Sur la toile, la composition peut suggérer cet état de rêve : peut-être un arbre central dont les contours se font plus flous, plus immatériels, entouré d'éléments qui pourraient être ses rêves – formes vaporeuses, images qui flottent autour de lui, superpositions qui évoquent les strates du rêve. Les couleurs peuvent se faire plus irréelles, plus oniriques : peut-être des teintes adoucies, des passages subtils entre les tons, des touches de lumière qui ne correspondent pas à une source logique. L'atmosphère générale est celle du rêve : douce, un peu floue, hors du temps ordinaire. La matière picturale accompagne cette qualité onirique : peut-être des glacis qui créent de la transparence, des superpositions qui évoquent les couches du rêve, des contours qui se dissolvent. L'huile permet ces effets de flou, ces passages entre le net et le vaporeux, cette sensation d'être dans un entre-deux où la réalité se mêle au songe.

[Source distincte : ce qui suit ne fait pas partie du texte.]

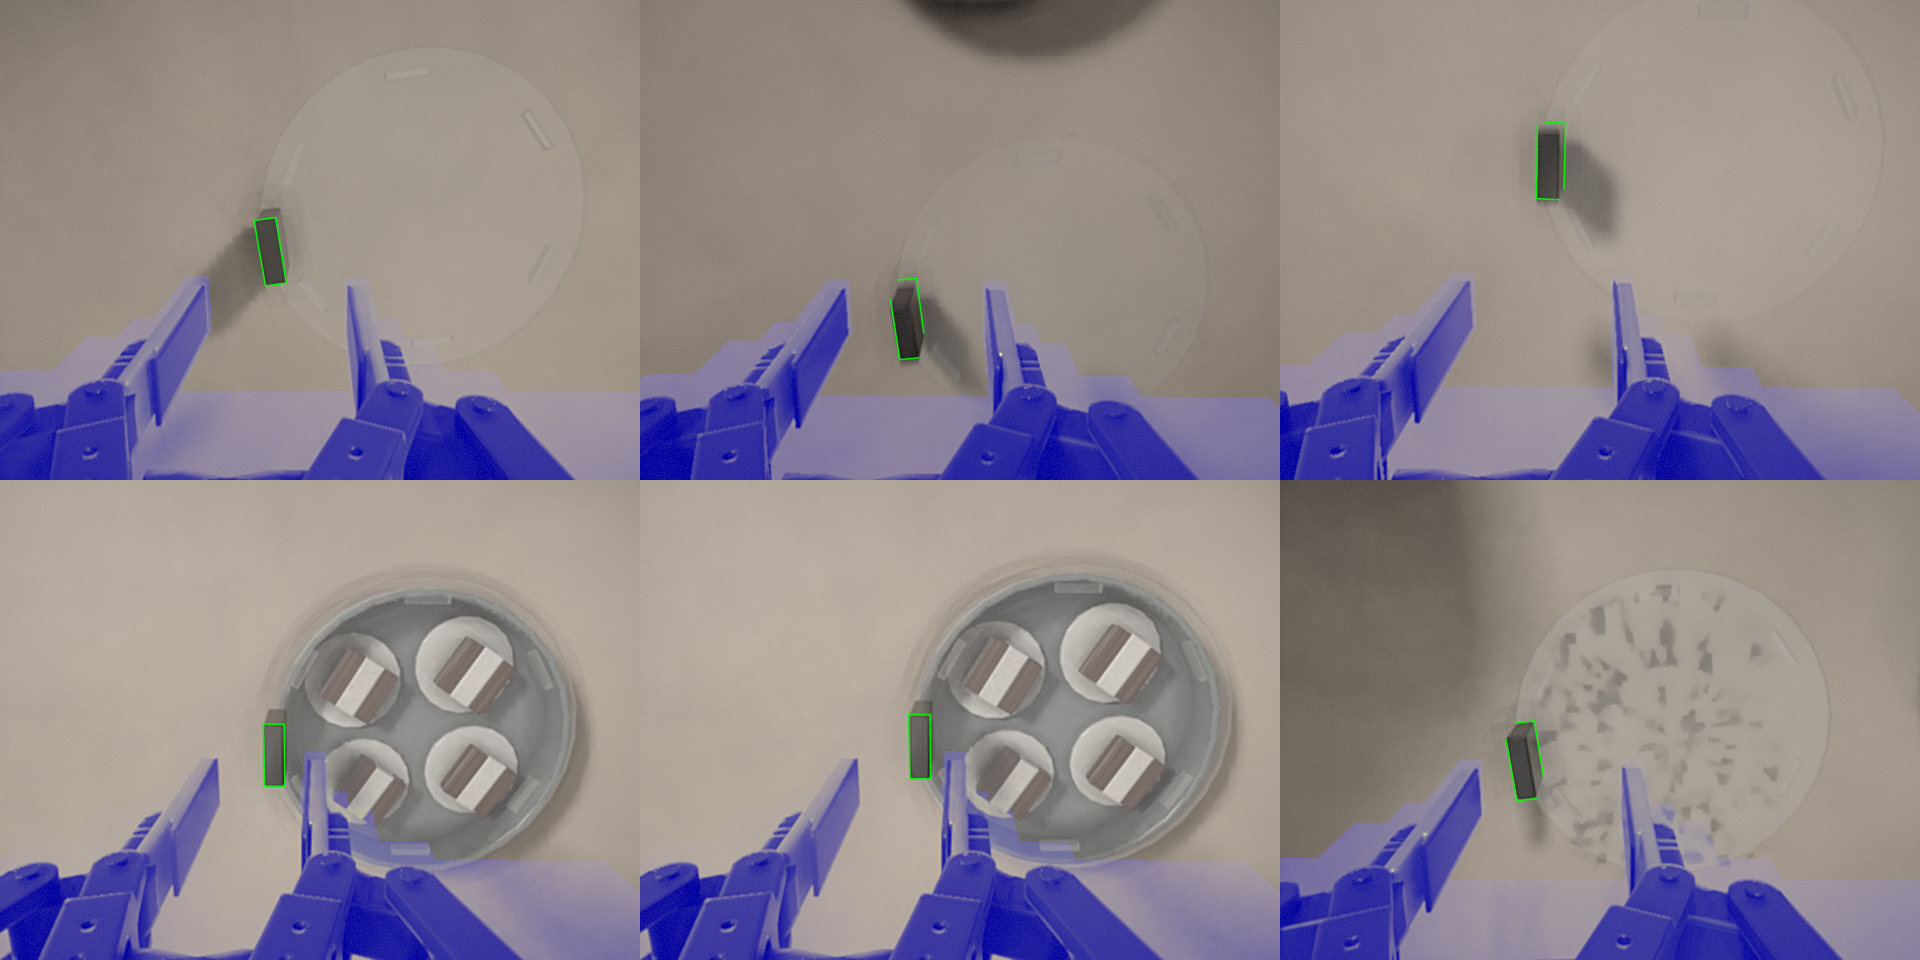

L'arbre qui rêve est une invitation à l'empathie végétale, à imaginer la vie intérieure des arbres. C'est reconnaître que notre place dans le vivant nous invite à dépasser l'anthropocentrisme, à prêter aux autres êtres une richesse intérieure. Un instant où l'arbre devient sujet plutôt qu'objet, où nous acceptons qu'il puisse avoir ses propres kibou no yume – ses rêves d'espoir – et que la forêt tout entière soit peut-être un grand rêve collectif.